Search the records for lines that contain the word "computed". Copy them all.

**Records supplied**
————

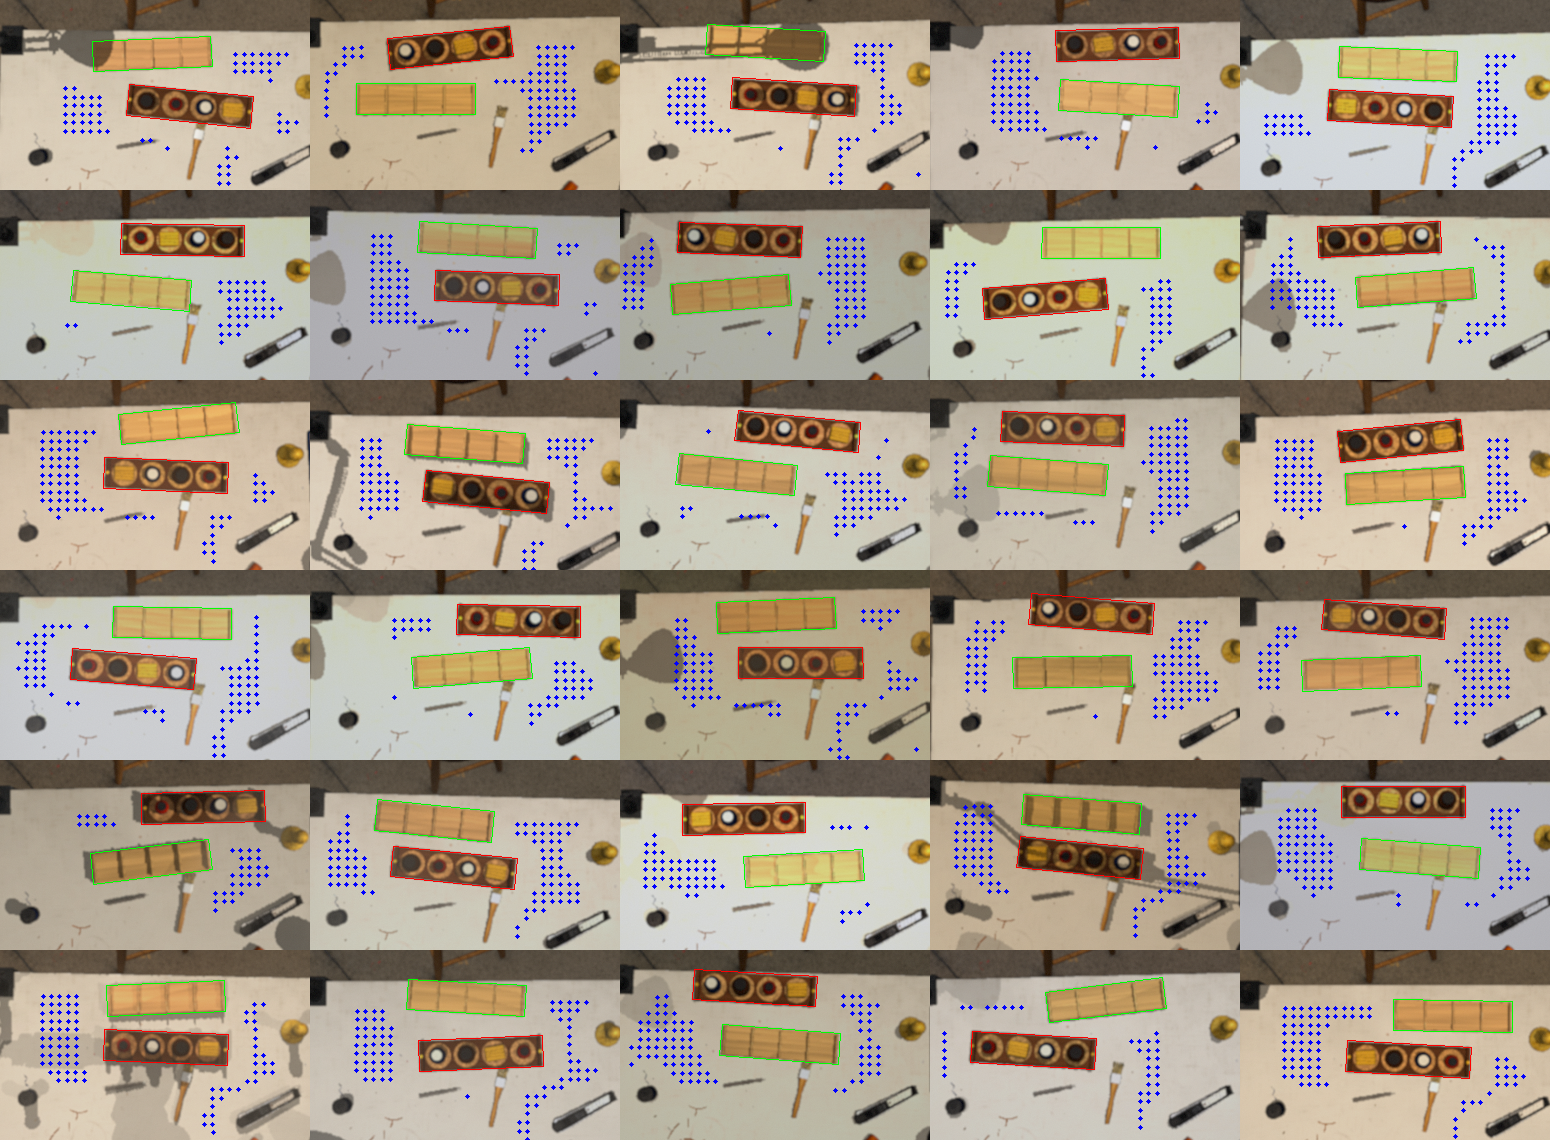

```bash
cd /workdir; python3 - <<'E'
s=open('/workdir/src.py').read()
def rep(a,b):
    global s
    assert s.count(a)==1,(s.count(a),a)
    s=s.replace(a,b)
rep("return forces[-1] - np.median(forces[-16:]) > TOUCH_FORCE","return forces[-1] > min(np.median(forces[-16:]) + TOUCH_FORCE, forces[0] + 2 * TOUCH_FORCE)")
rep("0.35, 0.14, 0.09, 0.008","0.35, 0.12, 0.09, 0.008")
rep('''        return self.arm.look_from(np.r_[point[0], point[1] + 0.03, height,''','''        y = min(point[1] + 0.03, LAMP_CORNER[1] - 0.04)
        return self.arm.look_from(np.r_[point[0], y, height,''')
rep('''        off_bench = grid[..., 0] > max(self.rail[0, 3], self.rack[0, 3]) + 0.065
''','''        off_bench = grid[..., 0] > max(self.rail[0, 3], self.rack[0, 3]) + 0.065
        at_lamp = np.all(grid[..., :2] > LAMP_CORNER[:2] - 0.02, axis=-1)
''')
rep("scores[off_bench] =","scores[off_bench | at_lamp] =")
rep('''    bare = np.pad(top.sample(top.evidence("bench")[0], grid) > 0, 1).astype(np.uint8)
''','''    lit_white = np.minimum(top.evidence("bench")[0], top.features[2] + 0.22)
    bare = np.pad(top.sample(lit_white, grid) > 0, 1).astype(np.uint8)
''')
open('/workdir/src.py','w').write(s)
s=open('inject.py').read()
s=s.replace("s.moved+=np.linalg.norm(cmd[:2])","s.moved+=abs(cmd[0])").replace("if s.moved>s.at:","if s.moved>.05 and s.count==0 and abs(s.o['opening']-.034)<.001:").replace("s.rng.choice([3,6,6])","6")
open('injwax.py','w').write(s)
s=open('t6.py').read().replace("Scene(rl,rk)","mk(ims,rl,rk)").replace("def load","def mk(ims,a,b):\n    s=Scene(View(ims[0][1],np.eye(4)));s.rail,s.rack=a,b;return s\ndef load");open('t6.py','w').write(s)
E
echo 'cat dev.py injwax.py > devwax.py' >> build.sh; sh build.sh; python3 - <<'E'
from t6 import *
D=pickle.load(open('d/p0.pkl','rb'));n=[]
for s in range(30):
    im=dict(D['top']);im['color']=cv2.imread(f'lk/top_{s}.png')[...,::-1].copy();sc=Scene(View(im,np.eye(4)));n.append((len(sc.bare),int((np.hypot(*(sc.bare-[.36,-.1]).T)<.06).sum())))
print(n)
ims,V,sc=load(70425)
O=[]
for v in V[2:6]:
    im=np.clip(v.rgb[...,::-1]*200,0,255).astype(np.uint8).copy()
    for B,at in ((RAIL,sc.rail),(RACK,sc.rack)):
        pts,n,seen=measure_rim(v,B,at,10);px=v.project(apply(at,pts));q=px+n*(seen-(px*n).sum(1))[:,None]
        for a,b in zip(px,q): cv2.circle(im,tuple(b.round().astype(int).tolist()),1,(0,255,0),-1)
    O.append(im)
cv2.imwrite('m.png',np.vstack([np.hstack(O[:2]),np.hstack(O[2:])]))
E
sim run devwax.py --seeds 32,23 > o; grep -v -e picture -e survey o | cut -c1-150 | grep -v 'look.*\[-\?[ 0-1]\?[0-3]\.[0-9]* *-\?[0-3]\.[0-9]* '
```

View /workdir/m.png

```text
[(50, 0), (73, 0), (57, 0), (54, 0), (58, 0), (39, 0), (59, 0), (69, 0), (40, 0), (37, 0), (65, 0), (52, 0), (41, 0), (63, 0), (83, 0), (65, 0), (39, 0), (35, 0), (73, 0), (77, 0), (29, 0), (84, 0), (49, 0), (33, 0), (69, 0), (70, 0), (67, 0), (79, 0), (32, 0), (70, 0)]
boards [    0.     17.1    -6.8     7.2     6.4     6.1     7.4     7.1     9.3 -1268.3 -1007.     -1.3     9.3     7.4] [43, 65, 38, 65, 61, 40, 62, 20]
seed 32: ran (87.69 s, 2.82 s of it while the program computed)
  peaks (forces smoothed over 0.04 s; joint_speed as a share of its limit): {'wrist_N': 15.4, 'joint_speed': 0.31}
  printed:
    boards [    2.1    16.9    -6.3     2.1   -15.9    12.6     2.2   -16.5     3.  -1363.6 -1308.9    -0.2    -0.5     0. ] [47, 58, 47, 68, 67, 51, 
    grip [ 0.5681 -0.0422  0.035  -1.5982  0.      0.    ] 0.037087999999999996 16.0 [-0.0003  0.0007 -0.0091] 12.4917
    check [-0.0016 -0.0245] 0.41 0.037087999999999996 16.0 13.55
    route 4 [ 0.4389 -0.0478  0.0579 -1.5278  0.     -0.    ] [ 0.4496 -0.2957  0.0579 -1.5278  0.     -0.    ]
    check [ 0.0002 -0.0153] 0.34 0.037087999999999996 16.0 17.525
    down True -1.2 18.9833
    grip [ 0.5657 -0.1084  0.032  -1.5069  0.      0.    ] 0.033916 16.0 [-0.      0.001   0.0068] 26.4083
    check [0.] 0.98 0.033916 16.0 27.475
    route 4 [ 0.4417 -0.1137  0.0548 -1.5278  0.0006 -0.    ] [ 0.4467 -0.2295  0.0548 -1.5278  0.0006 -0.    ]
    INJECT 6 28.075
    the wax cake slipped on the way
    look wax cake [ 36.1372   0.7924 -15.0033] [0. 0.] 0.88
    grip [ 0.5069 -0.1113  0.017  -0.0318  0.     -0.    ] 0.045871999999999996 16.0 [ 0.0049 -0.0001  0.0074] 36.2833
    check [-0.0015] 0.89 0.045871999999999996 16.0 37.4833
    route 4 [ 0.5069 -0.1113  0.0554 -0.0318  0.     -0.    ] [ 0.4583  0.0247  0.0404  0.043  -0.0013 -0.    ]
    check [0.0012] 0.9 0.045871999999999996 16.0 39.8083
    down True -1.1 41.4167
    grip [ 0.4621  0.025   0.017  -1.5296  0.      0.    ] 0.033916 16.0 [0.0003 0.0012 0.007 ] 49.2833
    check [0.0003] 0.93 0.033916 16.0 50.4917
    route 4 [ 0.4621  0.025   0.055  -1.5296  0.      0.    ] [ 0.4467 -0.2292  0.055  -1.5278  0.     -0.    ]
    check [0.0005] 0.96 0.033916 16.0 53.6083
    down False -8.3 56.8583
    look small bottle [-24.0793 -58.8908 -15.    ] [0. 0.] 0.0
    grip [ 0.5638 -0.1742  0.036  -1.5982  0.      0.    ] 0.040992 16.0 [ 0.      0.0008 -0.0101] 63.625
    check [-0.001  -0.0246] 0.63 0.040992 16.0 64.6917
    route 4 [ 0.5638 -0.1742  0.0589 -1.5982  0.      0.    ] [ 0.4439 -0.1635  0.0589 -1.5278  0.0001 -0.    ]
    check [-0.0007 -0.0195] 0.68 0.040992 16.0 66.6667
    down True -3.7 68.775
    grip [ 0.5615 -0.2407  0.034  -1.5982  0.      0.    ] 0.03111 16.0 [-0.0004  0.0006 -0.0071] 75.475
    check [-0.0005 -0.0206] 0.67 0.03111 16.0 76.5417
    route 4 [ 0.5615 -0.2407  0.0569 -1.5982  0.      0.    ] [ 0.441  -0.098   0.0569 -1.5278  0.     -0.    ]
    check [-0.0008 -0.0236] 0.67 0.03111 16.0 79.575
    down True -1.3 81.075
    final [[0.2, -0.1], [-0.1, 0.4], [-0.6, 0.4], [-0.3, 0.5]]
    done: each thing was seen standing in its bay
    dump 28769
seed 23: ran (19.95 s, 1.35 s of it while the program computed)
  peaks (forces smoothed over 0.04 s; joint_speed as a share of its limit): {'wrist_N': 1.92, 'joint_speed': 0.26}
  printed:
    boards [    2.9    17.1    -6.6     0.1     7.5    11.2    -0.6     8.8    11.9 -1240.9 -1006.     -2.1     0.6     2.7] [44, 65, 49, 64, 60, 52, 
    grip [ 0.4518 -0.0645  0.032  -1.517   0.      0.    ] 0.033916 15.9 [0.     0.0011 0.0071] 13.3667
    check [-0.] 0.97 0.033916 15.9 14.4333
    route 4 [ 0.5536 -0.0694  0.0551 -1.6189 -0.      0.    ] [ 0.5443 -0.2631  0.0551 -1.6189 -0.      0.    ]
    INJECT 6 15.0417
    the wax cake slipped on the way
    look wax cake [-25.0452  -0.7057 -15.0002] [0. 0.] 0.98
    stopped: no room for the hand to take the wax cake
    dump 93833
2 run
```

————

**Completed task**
seed 32: ran (87.69 s, 2.82 s of it while the program computed)
seed 23: ran (19.95 s, 1.35 s of it while the program computed)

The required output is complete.